A Year of Biblical Womanhood, by Rachel Held Evans

There are some amazing women in my life. Smart, strong, confident … they bless my life in many ways. I especially admire women with the strength to laugh at themselves. To me that indicates a deep assurance.

So I wanted to like A Year of Biblical Womanhood: How a Liberated Woman Found Herself Sitting on Her Roof, Covering Her Head, and Calling Her Husband “Master” by Rachel Held Evans because I admire her blog so much. She’s witty, self-deprecating, and very smart. Besides, the idea behind the book — to live as the Bible commands women to live — sounded hilarious. I’ve long said to D’Aun that one reason I find men funnier than woman is that men are quick to make fun of themselves. I knew Evans would do the same, and she did, and it was very funny.

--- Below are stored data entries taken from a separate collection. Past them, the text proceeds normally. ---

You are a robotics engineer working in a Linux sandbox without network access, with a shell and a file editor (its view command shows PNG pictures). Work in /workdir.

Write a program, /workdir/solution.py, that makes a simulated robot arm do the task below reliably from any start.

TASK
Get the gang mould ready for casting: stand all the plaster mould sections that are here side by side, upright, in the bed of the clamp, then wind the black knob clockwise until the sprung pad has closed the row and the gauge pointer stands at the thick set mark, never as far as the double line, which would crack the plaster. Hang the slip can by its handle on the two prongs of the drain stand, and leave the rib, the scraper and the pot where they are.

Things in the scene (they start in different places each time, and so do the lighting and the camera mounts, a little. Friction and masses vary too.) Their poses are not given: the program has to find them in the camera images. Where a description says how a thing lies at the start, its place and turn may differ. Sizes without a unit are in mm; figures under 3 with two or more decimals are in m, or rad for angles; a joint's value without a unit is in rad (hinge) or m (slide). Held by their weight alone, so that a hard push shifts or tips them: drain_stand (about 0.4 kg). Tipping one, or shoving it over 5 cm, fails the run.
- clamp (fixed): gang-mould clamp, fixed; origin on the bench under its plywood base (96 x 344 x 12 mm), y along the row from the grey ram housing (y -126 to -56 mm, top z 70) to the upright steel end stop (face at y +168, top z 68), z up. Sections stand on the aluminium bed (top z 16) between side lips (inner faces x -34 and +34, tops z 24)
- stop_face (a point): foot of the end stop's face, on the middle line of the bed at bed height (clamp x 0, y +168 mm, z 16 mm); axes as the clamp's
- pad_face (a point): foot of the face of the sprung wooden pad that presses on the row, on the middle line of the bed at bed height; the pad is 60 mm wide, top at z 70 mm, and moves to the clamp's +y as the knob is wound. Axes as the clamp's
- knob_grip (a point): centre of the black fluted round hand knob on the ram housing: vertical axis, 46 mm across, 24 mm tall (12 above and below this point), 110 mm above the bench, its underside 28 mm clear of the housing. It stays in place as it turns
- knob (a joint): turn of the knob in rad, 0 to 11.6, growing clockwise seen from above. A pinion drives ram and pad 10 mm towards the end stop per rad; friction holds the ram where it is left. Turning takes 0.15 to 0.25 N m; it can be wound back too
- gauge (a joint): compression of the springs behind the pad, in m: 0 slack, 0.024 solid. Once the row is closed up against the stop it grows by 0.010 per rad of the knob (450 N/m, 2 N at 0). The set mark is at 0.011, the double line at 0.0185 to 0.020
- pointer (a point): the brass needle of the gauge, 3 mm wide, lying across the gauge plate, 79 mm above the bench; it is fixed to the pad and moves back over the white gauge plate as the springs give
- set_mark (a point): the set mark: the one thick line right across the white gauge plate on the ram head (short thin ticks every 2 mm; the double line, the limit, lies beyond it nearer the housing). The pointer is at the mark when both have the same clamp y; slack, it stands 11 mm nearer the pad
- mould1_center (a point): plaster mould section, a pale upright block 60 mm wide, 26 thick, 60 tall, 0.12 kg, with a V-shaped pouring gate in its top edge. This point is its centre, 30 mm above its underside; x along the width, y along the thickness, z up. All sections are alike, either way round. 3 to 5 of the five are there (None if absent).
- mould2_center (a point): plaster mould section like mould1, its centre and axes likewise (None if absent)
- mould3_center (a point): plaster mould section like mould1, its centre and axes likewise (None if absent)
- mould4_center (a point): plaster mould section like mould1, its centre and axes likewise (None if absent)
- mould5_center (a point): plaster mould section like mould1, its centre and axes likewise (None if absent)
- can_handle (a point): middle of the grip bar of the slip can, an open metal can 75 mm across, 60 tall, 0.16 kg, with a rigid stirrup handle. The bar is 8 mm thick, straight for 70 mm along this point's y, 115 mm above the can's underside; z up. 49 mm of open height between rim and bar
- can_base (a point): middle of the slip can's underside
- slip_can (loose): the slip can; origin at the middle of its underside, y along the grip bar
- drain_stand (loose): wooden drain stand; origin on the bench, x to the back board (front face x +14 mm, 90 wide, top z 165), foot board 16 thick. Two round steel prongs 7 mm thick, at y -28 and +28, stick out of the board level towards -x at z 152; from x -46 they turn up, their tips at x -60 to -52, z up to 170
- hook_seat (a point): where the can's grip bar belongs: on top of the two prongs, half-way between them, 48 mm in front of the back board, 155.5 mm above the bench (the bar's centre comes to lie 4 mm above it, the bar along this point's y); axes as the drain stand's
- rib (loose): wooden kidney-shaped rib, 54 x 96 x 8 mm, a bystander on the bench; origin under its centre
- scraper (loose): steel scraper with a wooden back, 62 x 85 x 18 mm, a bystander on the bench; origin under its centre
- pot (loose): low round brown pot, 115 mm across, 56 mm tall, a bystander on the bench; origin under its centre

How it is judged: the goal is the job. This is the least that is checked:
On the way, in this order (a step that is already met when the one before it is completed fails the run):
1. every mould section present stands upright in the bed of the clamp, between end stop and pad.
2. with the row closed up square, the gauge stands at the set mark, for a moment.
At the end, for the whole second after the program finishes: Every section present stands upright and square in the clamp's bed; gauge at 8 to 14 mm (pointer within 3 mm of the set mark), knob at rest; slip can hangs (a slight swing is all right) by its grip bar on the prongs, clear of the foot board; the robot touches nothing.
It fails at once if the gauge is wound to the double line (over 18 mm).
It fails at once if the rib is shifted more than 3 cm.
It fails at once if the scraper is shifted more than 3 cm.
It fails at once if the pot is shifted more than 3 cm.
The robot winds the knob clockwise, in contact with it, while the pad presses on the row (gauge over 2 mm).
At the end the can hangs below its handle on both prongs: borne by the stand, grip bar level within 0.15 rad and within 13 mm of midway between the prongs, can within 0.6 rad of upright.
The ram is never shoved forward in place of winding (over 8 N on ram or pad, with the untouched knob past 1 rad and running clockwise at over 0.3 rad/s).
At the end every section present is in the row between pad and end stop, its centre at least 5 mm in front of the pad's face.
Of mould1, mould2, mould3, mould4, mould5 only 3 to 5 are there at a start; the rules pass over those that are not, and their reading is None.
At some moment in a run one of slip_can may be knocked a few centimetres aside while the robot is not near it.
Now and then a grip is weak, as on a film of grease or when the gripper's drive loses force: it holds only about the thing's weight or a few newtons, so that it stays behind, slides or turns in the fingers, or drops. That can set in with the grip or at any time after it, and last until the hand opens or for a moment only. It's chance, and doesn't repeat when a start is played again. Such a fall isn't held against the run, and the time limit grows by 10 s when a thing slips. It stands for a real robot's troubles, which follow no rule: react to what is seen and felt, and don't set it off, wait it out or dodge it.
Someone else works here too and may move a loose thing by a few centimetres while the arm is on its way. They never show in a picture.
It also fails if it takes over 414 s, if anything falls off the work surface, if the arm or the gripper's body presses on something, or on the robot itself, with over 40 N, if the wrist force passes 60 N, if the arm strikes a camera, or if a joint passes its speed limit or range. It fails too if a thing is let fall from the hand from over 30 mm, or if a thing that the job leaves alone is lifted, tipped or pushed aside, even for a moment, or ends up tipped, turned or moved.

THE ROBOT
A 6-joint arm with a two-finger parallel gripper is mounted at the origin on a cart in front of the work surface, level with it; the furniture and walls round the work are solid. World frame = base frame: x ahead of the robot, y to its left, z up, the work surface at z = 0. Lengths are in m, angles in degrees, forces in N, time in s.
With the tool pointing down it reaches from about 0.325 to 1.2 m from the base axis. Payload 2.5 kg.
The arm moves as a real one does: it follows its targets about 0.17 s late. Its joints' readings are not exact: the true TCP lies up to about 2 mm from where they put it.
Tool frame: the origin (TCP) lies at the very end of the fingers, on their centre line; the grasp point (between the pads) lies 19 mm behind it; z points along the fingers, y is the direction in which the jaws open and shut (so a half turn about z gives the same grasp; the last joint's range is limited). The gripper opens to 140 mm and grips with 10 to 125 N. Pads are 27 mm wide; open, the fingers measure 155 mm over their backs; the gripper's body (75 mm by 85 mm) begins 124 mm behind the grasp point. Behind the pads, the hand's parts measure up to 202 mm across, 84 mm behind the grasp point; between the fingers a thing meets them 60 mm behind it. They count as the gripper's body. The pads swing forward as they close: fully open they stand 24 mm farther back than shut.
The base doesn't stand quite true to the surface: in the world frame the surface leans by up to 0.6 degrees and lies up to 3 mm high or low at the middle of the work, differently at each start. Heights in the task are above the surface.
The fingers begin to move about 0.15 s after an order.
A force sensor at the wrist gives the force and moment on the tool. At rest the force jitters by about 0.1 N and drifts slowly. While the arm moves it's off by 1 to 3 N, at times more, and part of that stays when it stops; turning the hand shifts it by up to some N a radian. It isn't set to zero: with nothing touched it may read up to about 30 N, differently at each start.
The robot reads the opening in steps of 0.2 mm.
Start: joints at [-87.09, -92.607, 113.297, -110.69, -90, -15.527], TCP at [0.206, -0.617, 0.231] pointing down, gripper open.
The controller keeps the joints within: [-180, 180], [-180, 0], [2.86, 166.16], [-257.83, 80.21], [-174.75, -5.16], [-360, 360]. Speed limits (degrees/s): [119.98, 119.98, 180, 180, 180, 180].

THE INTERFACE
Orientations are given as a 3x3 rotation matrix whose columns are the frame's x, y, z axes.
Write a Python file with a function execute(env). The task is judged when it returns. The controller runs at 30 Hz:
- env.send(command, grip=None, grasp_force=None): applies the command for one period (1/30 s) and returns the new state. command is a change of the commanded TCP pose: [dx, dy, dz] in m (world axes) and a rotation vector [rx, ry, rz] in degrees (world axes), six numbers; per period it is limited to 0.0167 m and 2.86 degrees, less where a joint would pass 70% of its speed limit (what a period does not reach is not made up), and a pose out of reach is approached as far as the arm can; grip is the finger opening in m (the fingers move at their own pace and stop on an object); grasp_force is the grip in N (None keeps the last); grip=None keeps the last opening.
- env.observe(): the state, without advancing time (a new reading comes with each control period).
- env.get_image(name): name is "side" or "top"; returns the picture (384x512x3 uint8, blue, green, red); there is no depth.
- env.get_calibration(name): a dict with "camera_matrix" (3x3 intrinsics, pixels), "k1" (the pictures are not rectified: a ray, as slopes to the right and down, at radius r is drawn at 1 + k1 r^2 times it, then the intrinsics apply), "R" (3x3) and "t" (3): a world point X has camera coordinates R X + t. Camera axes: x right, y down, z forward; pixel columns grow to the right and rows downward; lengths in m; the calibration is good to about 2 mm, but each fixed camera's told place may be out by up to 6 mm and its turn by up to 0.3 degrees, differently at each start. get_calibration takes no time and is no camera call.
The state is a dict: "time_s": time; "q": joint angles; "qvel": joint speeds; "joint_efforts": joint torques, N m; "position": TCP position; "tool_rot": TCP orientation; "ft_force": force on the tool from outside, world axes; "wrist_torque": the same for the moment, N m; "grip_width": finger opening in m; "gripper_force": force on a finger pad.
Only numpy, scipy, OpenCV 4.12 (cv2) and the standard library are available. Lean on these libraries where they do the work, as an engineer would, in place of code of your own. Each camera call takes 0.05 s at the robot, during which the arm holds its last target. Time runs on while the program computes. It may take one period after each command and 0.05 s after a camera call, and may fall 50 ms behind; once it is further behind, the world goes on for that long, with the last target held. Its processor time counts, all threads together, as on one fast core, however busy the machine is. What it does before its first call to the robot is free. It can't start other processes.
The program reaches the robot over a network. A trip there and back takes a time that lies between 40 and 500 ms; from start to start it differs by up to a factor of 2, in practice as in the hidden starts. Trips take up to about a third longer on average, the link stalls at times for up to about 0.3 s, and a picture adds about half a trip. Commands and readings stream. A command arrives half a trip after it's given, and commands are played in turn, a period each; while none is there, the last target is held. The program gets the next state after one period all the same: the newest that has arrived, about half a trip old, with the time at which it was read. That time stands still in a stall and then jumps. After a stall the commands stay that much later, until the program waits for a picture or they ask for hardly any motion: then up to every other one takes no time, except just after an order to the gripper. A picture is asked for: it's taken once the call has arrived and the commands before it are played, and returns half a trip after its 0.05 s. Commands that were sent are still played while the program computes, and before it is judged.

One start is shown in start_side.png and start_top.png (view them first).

Unfortunately, I thought the book focused too much on that. It was too long on narrative and too short on substance. Evans was strong on humor and telling the stories, strong on making fun of herself as she struggled with recipes and attitudes, and strong on making fun of others who have a different viewpoint on womanhood.

But after a year of doing all kinds of crazy things, her conclusions seemed shallow and (to me) obvious. When a writer puts themselves out the way Evans did for a book, I expect the author to share something from the experience that will teach me. I want to know how it impacted her spiritually, how it changed her viewpoints, and how it altered her relationships. The book was weak on those points.

That’s not to say the book isn’t amusing and fun. Evans has a wicked wit, a clever way with words, and is an excellent writer. But all of that grows weary after several chapters because it is so laced with a self centered perspective. Like stringing a series of blog entries together, the redundancy grows old because it’s more about the writer than the lessons learned. It seemed a bit like reading a whole book of old Erma Bombeck columns.

All that said, I’m not a woman and I don’t suffer the indignity that Evans and other women do. Especially the indignity within organized religion. But I’m also not a single focus person, and neither are the women I know and love. Evans has written a book about one topic and only one topic: what it is like to be a young woman in the South from an Evangelical background.

What I wanted to hear in the book was more than the humorous stories of her struggling with ancient recipes or dressing in extremely modest clothing or sleeping in a tent during her period. What I wanted to hear is what she learned from the experience, how it impacts her view of the world around her, and how it must impact the lives of millions (billions?) of women around the world who HAVE to live this way. Tiny glimpses of that came through in the book — and when they did it was powerful. Sadly, they were infrequent.